Было же тогда великое насилие от иноплеменников: сгоняли христиан, веля им вместе с собой воевать. Князь же великий Александр пошёл к царю, чтобы отмолить людей от беды той.
В то время вспыхнула вражда между ханом Орды Берке и правителем монгольского Ирана Хулагу. Вражда эта переросла в открытую междоусобную войну — кажется, первую в истории Монгольской империи. Хан Берке нуждался в войсках, и, как всегда, основную массу его войск должны были составить отряды из завоёванных монголами народов. Военные действия открылись летом 1262 года, а в декабре того же года войска Хулагу у города Дербента разгромили войска военачальника Берке Ногая и вторглись во владения Берке; это вызвало панику в ставке правителя Орды. Военные действия продолжались затем с переменным успехом в течение многих лет, в том числе и после смерти сначала Хулагу, а затем Берке.
Князю Александру Ярославичу, кажется, удалось на этот раз «отмолить» своих людей от участия во внутренней татарской войне. Но позднее русские князья со своими дружинами нередко будут принимать участие в походах ордынцев, причём многие из них по своей воле.
Вот что, например, пишет летописец о событиях 1278 года:
…Князь же Ростовский Глеб Василькович с братаничем[208] своим, князем Константином, князь Фёдор Ростиславич, князь Андрей Александрович[209] и иные князья многие с боярами и слугами поехали на войну с царём Менгу-Темиром. И помог Бог князьям русским: взяли славный град ясский[210] Дедяков зимой, 8 февраля, на память святого пророка Захарии; и полон, и добычу великую захватили, а врагов без числа оружием перебили и грады их огнём пожгли. Царь же, оказав почести добрые князьям русским и похвалив их весьма и одарив, отпустил их восвояси со многою честью, каждого в свою отчину…

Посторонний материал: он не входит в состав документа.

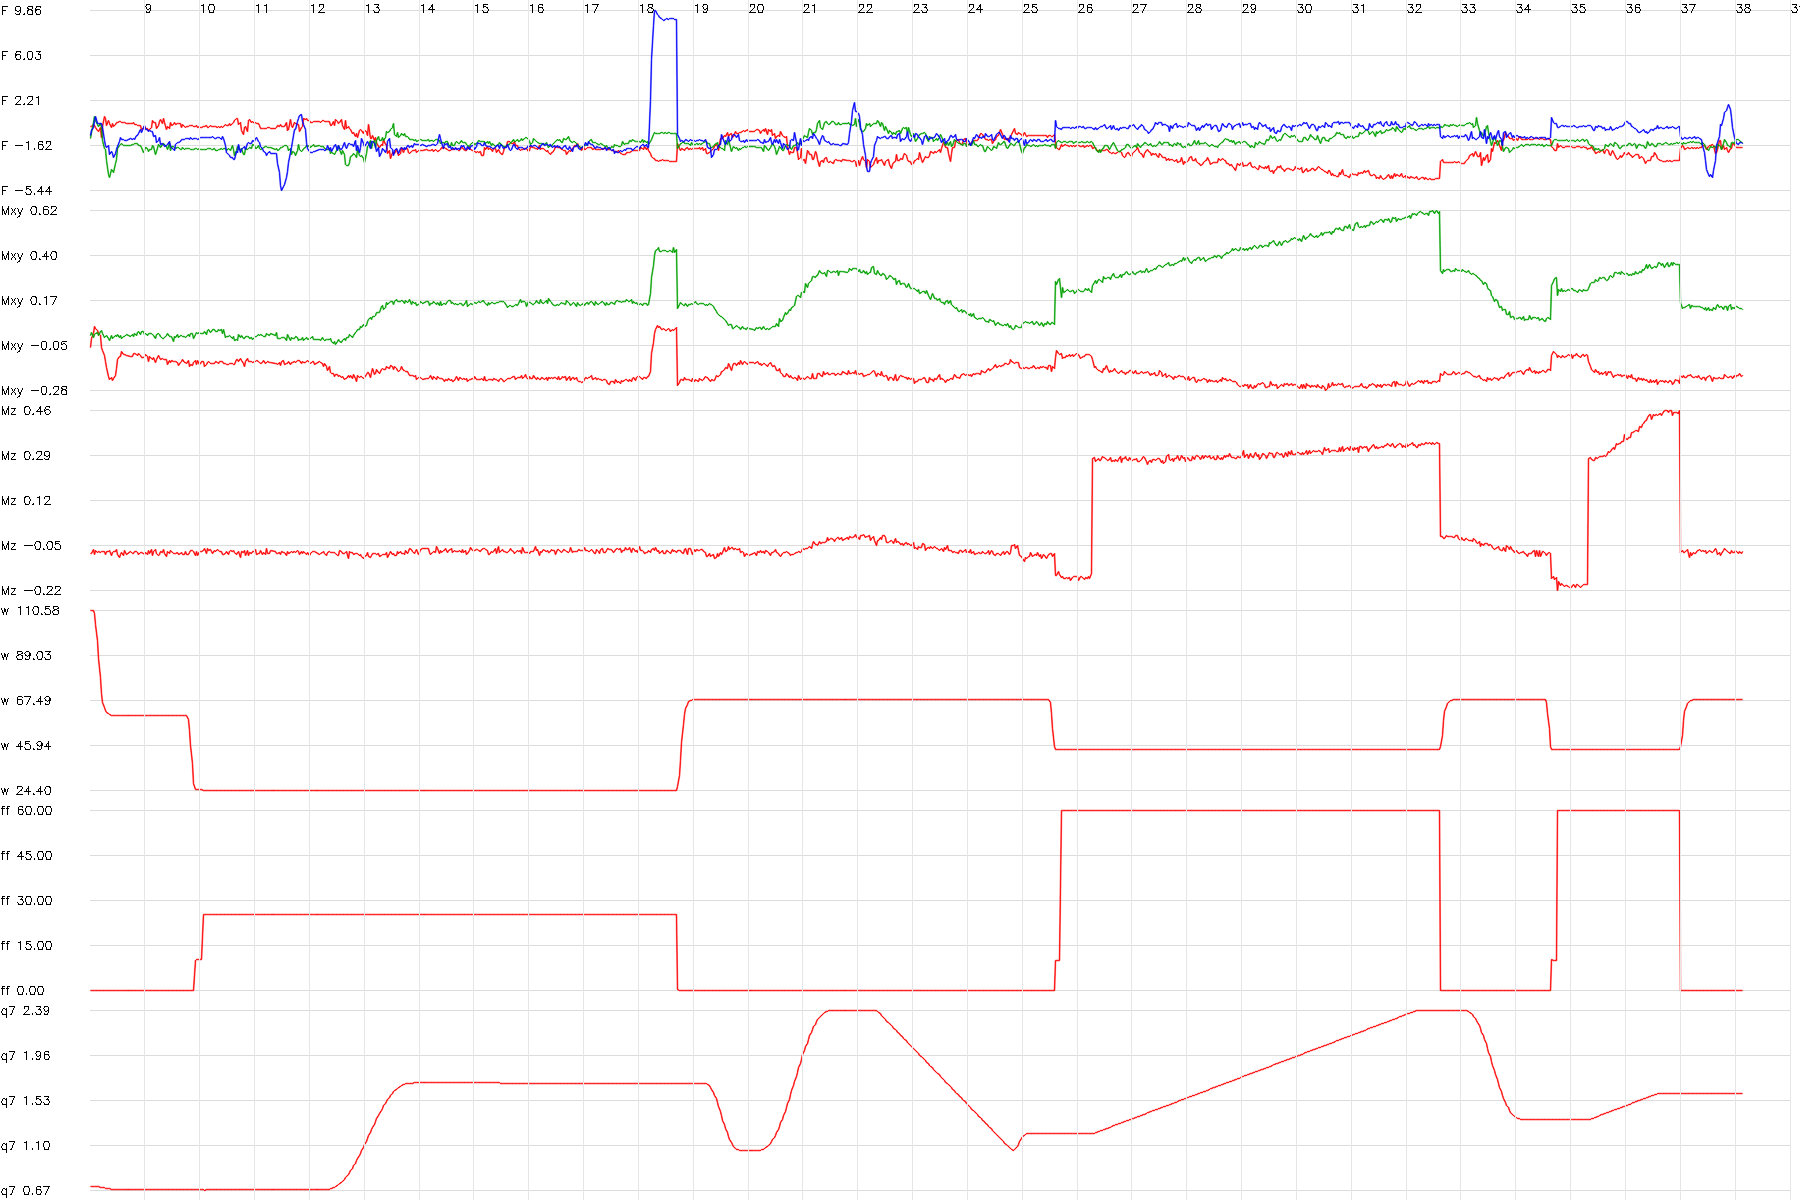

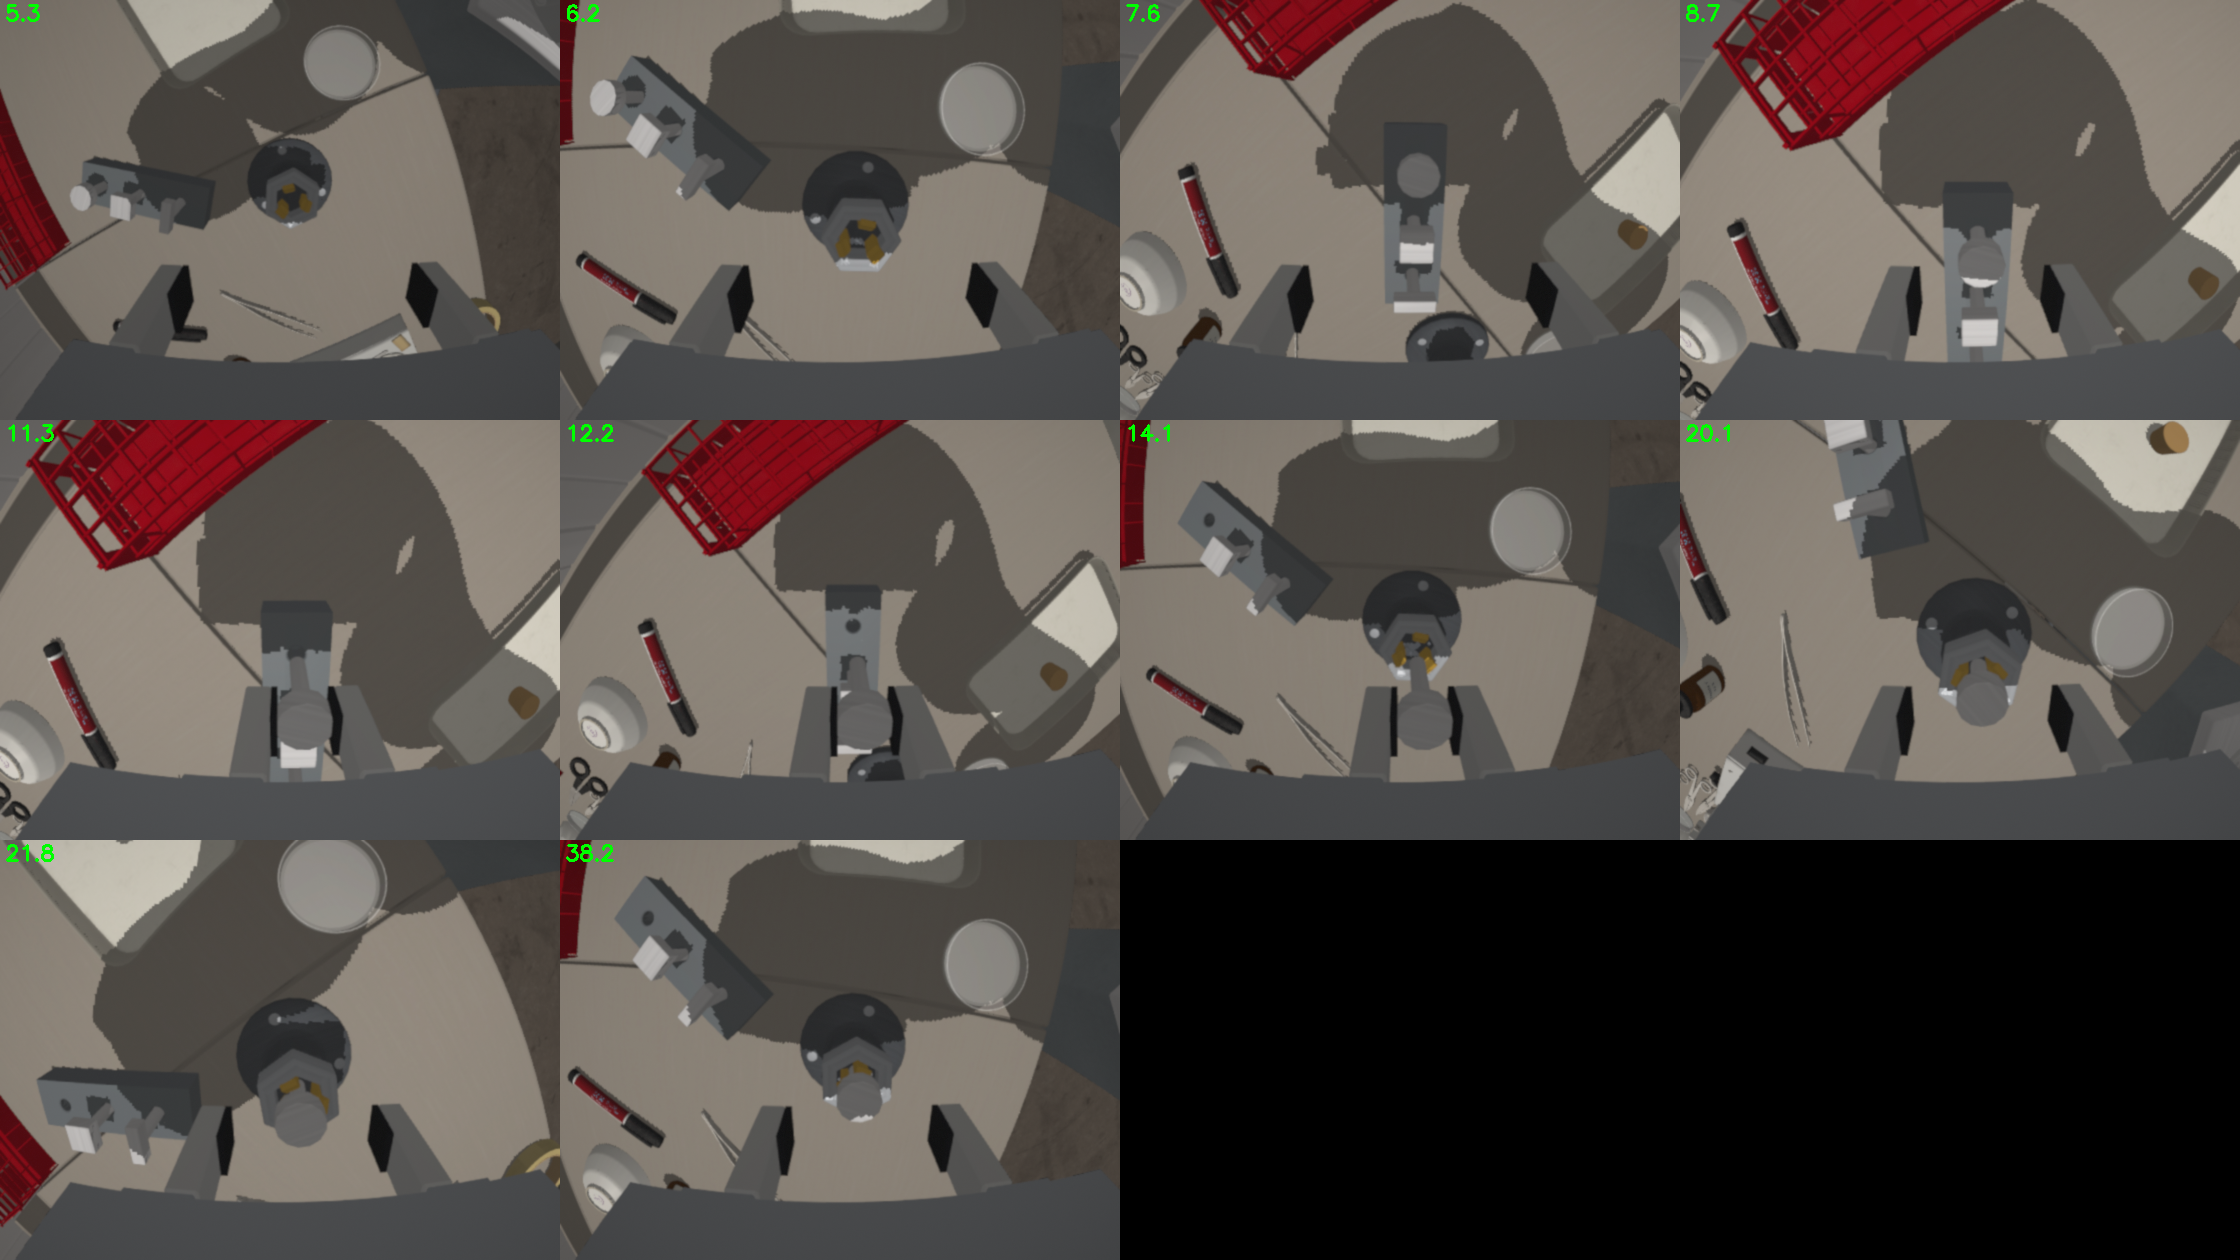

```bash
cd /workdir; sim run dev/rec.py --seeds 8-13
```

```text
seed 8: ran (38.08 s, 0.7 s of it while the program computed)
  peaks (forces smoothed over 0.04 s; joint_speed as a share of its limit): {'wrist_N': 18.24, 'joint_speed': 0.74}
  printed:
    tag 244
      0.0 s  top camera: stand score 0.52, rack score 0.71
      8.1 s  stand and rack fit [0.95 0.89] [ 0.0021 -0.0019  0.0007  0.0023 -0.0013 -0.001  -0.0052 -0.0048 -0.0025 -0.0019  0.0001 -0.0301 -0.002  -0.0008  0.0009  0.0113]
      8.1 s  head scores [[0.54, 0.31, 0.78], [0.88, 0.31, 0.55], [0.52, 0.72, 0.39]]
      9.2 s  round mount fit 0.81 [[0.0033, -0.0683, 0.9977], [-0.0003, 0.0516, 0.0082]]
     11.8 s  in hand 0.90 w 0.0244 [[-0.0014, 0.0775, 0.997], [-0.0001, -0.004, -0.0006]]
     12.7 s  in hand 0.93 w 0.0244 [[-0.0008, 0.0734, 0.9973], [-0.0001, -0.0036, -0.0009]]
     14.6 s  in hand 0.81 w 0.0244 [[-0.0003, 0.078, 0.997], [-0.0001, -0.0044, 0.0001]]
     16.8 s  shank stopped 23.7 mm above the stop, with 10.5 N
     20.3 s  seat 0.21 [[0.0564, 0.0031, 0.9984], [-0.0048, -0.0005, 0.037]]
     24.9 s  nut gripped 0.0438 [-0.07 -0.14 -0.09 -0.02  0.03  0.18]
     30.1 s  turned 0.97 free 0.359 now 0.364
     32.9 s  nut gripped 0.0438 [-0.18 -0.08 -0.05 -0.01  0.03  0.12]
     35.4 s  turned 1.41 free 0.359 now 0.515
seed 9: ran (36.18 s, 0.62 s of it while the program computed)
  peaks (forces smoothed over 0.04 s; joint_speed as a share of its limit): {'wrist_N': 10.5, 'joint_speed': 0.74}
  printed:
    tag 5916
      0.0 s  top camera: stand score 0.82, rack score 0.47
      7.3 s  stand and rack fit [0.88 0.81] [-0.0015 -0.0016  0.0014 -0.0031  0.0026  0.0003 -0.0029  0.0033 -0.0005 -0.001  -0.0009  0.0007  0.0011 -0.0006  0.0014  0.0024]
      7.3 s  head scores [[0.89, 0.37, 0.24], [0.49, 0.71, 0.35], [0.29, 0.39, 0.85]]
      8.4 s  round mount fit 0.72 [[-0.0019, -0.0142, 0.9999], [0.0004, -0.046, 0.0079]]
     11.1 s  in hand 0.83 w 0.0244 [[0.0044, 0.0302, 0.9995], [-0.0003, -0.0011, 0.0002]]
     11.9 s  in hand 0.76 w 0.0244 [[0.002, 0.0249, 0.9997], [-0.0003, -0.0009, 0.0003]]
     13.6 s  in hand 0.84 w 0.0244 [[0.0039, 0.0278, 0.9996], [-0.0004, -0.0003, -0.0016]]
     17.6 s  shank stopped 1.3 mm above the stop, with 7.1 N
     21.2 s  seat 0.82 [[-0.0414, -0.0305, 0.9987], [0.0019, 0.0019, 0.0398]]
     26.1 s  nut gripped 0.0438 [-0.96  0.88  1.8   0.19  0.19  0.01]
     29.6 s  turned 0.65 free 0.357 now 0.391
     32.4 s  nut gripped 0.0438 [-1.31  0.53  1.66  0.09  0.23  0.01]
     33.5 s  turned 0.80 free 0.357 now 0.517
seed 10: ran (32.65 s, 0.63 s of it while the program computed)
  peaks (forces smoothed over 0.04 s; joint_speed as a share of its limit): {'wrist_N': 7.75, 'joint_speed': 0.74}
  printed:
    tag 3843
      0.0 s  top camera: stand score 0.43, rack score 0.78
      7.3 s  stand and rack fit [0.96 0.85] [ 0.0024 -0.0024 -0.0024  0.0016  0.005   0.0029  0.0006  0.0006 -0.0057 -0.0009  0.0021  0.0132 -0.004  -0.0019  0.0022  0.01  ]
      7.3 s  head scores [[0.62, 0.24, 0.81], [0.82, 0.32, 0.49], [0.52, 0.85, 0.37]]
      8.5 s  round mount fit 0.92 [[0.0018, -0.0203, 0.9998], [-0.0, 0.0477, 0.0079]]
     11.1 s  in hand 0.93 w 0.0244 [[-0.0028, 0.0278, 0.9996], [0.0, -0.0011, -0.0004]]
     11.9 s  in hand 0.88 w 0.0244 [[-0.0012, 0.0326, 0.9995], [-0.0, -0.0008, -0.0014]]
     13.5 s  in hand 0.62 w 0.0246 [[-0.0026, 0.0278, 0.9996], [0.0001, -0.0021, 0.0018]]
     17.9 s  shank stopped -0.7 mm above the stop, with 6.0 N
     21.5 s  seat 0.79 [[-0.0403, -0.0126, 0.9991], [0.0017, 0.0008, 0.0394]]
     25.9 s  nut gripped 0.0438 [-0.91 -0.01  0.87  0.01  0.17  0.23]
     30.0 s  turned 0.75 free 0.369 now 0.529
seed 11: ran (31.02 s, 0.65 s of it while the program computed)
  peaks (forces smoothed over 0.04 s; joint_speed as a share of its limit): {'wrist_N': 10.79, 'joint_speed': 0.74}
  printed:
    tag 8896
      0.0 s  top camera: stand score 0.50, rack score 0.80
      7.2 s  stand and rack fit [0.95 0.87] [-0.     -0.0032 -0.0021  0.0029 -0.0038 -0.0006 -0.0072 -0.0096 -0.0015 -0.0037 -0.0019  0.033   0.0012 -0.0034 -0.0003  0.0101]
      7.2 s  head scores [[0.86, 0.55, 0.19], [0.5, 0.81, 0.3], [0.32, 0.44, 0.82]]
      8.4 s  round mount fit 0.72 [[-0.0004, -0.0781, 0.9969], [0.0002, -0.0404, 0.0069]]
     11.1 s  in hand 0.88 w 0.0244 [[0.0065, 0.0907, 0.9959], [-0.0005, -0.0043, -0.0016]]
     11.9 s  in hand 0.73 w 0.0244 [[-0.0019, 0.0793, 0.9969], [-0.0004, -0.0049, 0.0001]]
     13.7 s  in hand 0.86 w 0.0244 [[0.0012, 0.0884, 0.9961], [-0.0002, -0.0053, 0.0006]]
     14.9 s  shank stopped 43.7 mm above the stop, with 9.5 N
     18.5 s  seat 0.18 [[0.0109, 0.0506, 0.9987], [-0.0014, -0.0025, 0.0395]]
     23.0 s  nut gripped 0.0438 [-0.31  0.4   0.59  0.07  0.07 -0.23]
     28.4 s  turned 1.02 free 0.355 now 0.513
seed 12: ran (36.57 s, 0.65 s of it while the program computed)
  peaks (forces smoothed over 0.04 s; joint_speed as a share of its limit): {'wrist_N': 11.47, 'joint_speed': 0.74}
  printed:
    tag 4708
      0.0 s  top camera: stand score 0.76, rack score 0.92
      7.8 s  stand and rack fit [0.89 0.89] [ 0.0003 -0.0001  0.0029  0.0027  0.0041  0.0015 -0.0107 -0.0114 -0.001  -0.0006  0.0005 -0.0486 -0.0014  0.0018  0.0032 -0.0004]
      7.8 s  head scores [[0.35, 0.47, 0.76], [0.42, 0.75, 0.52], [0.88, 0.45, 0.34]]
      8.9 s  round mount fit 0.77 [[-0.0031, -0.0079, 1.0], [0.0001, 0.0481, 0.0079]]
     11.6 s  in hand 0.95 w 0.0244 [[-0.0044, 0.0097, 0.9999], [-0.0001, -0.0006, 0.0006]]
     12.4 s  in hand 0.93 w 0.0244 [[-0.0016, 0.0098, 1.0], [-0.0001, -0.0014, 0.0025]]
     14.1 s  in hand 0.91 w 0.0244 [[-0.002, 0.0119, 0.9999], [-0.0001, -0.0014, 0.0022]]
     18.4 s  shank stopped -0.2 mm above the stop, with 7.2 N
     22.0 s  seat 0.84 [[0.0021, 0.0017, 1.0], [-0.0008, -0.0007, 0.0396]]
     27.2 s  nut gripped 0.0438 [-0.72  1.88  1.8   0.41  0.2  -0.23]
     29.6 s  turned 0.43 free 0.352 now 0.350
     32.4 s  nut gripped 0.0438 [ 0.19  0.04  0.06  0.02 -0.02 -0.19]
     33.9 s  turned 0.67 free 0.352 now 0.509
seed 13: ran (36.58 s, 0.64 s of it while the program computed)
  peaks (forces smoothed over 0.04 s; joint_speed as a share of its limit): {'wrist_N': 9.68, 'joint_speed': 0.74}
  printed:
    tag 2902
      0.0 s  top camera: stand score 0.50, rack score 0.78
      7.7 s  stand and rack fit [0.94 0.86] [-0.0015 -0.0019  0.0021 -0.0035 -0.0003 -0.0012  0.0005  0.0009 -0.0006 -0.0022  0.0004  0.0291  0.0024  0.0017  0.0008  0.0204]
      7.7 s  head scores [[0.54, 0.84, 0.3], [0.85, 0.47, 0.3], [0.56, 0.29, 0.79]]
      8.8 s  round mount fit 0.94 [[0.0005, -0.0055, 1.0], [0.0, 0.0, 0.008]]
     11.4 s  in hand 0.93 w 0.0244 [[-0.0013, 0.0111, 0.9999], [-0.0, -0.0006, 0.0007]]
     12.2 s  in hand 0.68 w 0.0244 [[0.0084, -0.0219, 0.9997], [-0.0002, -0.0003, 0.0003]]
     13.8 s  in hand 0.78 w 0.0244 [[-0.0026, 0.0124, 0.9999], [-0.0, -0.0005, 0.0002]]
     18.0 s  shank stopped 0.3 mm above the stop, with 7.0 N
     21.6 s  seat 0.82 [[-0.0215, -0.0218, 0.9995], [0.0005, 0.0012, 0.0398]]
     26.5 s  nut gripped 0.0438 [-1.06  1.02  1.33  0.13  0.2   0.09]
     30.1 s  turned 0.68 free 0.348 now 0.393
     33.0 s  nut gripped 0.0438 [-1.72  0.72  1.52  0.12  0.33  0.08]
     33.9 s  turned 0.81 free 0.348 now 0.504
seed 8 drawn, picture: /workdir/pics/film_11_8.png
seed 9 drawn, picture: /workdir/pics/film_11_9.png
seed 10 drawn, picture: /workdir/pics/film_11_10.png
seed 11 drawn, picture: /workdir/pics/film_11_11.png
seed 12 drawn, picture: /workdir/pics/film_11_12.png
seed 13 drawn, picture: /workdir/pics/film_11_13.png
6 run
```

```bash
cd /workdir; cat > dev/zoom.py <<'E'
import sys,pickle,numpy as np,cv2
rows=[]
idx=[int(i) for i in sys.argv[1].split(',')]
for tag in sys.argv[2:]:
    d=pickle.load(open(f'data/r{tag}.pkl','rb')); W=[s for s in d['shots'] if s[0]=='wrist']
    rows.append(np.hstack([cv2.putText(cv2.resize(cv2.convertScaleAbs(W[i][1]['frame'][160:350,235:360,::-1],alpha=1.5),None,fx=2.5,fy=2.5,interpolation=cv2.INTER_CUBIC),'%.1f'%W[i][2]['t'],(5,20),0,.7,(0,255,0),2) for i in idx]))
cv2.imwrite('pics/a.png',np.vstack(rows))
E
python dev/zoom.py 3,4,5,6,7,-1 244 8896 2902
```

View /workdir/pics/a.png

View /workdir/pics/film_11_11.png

В лето 6786 (1278) князь Глеб Василькович Ростовский приехал из Татар… приведя с собою полон многий, приехал в свой град Ростов… В том же году, 11 октября, на память святого апостола Филиппа диакона, князь Глеб Василькович послал сына своего Михаила в Татары на войну вместе со сватом своим Фёдором Ростиславичем…
А ещё русские князья будут ходить вместе с татарами в походы на Литву и другие страны. И в тех случаях, когда русско-татарское войско будет проходить через русские земли, русские волости и сёла подвергнутся такому же разорению и опустошению, как и после вражеских ратей, и лишь пепелища, кровь, стоны и плач жителей будут отмечать путь «союзников» — татарских и русских князей… Но хуже того, сами русские князья, воюя друг с другом (а братоубийственные войны среди сыновей и племянников Александра Невского начнутся спустя несколько лет после его смерти), станут приглашать татар себе на помощь, вновь и вновь разоряя обескровленные русские земли. И эти татарские рати, сопоставимые со страшным Батыевым разорением, тоже можно считать следствием этого странного русско-ордынского «братства» по оружию…
ГОД 1263
Орда. Городец на Волге
Почти весь этот год — последний в своей жизни — князь Александр Ярославич провёл в Орде, по-видимому, скитаясь вместе с ханом Берке по его многочисленным кочевьям. И только осенью — уже больным — князя отпустили наконец обратно на Русь. Однако до стольного Владимира Александру Ярославичу добраться не было суждено.
Из Новгородской Первой летописи старшего извода
В лето 6771 (1263). Пришёл князь Александр осенью из Татар, весьма нездоров. И пришёл на Городец[211], и принял пострижение в 14-й [день] месяца ноября, на память святого апостола Филиппа. Той же ночью и преставился, и повезли его во Владимир, и положили его в монастыре Рождества Святой Богородицы. И, собравшись, епископы и игумены с митрополитом Кириллом, и со всем иерейским чином, и с черноризцами, и со всеми суздальцами с честью погребли его в 23 [день] того же месяца, на святого Амфилохия, в пятницу. Дай, Господи милостивый, видеть лицо Твоё в будущем веке ему, который потрудился за Новгород и за всю Русскую землю…
О кончине князя Александра Ярославича и о чуде, случившемся во время его погребения во Владимире, Житие князя рассказывает так:
…Великий князь Александр вышел от иноплеменников, и дошёл до Нижнего Новгорода, и здесь занемог, и, дойдя до Городца, разболелся.
О горе тебе, бедный человек! Как можешь описать кончину господина своего?! Как не выпадут зеницы твои вместе со слезами?! Как не вырвется сердце твоё из корени?! Ибо отца своего человек может оставить, а доброго господина нельзя оставить: если бы можно было, в гроб бы с ним лёг!